Nevertheless, the reputable National Geographic ran this bit:
"The November 1976 National Geographic story quoted the U.S. National Science Board as reporting in 1974: "During the last 20 to 30 years, world temperature has fallen, irregularly at first but more sharply over the last decade." It also quoted the National Science Board as forecasting two years earlier: "Judging from the record of the past interglacial ages, the present time of high temperatures should be drawing to an end ... leading into the next glacial age...."
http://www.thefreelibrary.com/Global+warming%3f+...+Or+global+cooling%3f-a0123635921
As you may have professional access to archives that the rest of us don't, it should not be too hard to search the US NSB/NSF archives for the source of that 1974 prediction.
As for me, I could care less if the scientists of the time speculated on cooling.

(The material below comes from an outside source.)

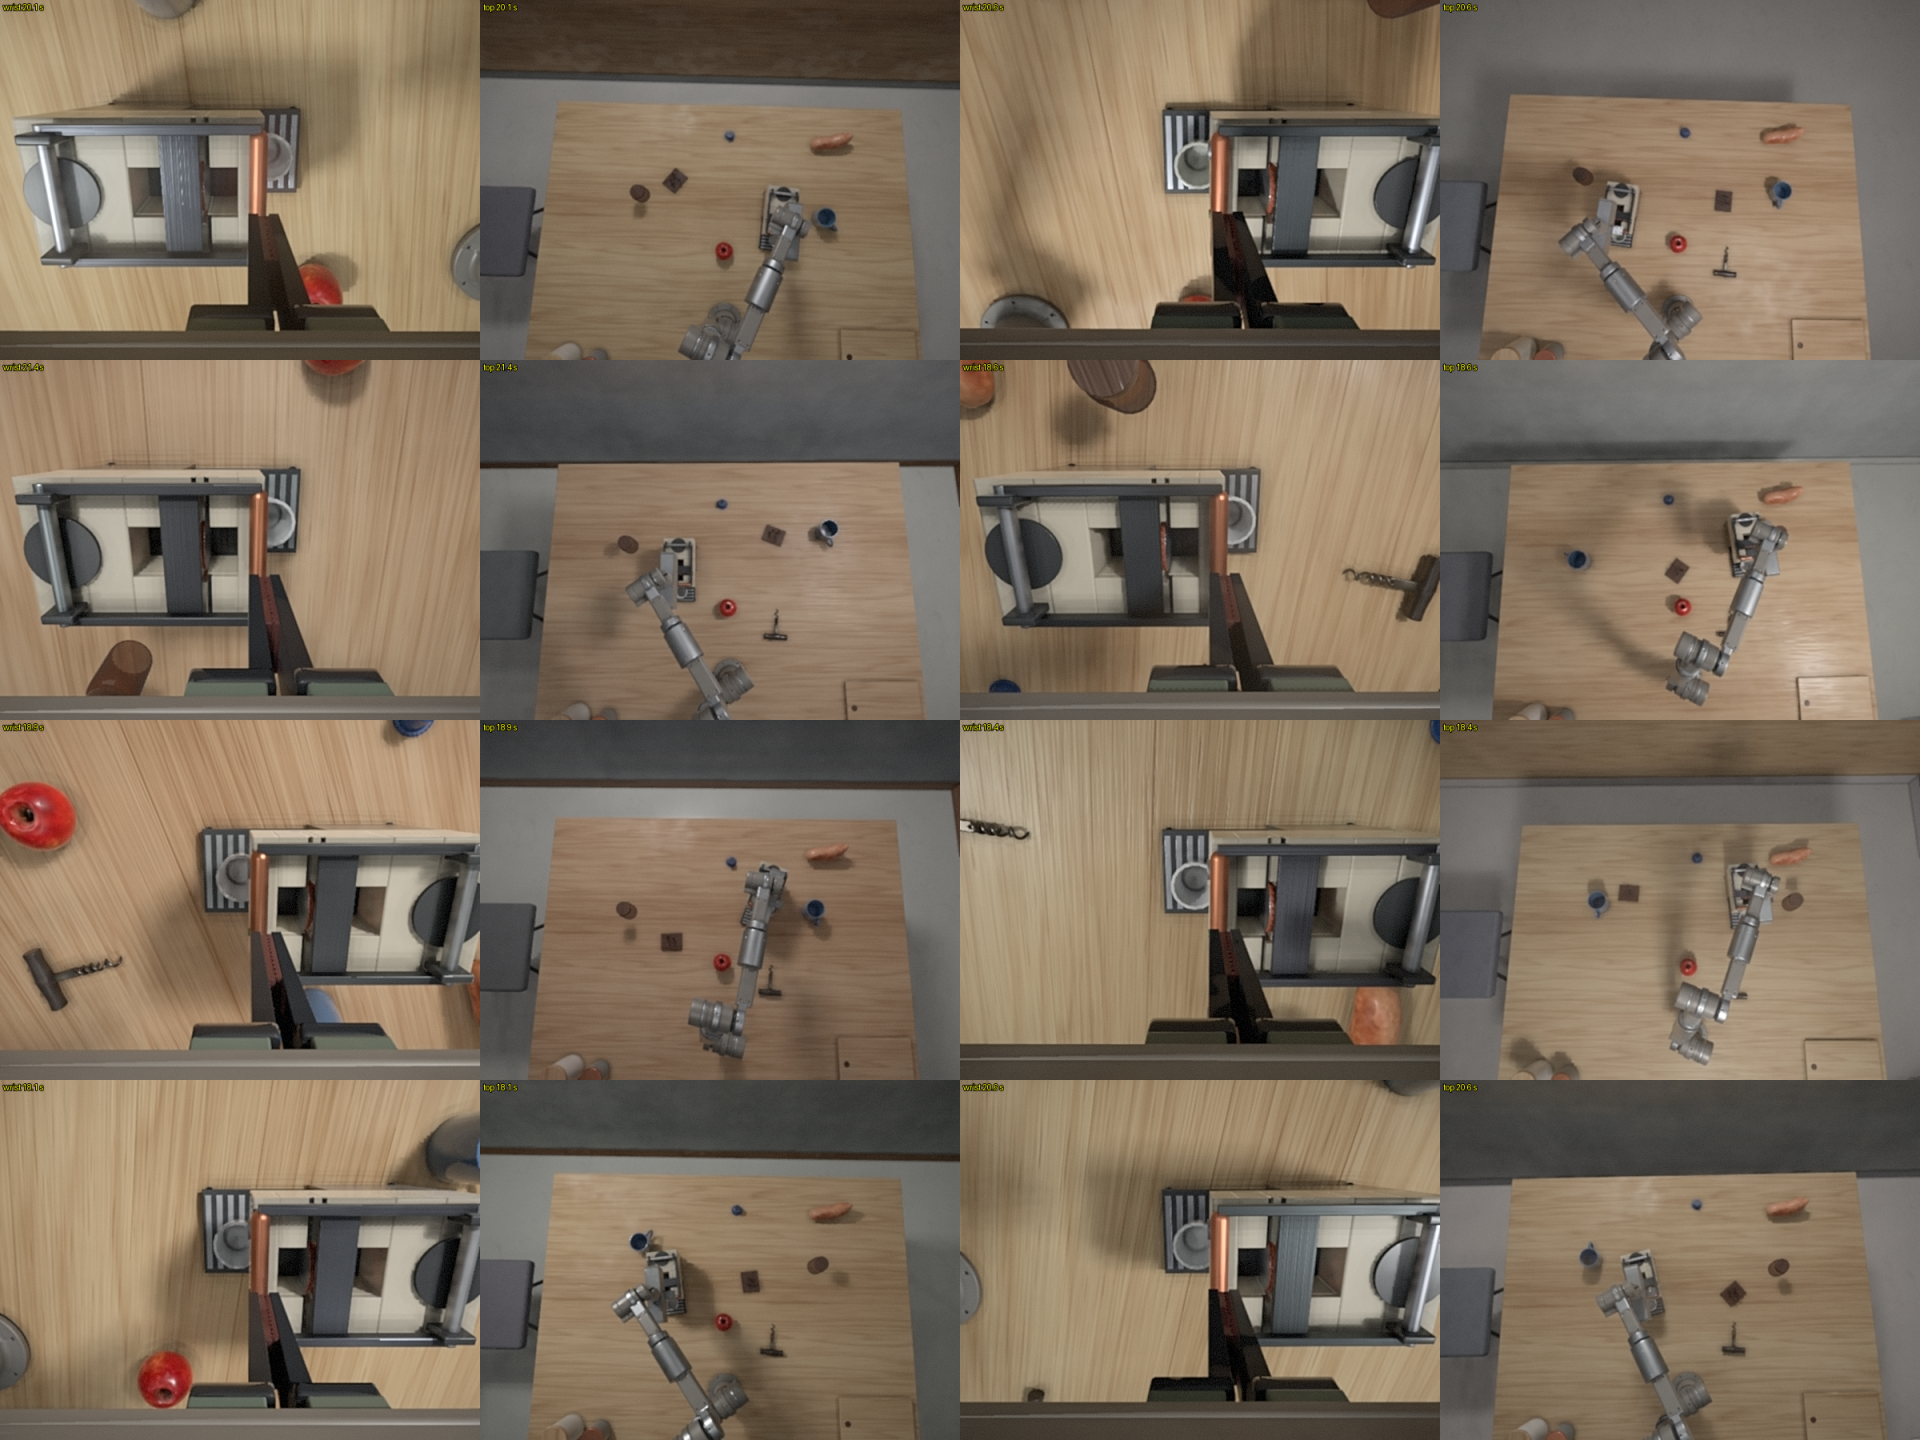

I have little doubt that the media and general public prematurely took those musings and overblew the whole thing.
Here is one climatologist that admits he tossed out the possibility of global cooling:
"Stephen Schneider, a climatologist at Stanford University, recalls those stories well. "I was one of the ones who talked about global cooling," he says. "I was also the one who said what was wrong with that idea within three years."
Schneider coauthored a 1971 article in the journal Science about atmospheric aerosols—floating particles of soil dust, volcanic ash, and human-made pollutants. His research suggested that industrial aerosols could block sunlight and reduce global temperatures enough to overcome the effects of greenhouse gases, possibly triggering an ice age. But he soon realized that he had overestimated the amount of aerosols in the air and underestimated the role of greenhouse gases.
"Back then this science was so new, so theoretical, it was really hard to sort it out," he says. He and other early climate researchers say they did not predict a global cooling trend but simply suggested the possibility."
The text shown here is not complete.